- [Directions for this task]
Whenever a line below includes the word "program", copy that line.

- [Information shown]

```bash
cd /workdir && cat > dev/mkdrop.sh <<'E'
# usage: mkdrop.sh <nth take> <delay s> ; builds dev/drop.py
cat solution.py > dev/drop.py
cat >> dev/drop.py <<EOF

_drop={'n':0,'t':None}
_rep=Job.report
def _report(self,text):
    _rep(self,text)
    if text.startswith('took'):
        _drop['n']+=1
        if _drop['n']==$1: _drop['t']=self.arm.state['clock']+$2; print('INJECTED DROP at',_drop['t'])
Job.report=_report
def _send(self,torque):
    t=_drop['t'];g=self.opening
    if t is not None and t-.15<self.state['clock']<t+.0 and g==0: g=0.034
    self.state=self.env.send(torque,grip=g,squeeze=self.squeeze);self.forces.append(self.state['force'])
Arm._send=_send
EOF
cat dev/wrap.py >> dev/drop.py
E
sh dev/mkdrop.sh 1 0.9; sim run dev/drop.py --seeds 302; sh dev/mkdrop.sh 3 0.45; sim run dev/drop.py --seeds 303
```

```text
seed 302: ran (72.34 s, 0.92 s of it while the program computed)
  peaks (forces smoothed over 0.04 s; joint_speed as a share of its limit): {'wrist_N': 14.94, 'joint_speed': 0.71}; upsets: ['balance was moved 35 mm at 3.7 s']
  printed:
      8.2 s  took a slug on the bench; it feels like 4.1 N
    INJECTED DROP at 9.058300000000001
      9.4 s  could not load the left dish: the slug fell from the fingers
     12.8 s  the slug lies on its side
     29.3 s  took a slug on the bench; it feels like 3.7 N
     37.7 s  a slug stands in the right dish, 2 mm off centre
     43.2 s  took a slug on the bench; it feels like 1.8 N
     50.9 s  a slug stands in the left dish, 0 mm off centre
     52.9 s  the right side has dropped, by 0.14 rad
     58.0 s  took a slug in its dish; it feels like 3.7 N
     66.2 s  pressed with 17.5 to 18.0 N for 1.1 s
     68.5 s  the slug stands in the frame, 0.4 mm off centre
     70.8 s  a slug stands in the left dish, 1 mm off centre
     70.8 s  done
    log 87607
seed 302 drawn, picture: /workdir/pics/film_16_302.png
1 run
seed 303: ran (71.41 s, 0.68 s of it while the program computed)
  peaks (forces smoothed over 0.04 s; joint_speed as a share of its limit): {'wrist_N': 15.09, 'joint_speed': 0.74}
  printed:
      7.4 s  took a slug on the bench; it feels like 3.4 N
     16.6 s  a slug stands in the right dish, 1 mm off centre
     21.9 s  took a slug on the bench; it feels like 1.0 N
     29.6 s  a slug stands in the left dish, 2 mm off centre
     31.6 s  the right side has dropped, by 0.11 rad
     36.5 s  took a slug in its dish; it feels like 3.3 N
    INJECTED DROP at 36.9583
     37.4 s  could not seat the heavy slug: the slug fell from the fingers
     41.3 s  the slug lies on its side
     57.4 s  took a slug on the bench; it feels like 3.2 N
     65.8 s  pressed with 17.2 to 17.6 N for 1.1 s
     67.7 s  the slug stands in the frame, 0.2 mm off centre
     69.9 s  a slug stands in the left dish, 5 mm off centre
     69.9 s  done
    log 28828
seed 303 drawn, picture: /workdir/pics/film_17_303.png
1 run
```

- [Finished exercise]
seed 302: ran (72.34 s, 0.92 s of it while the program computed)
seed 303: ran (71.41 s, 0.68 s of it while the program computed)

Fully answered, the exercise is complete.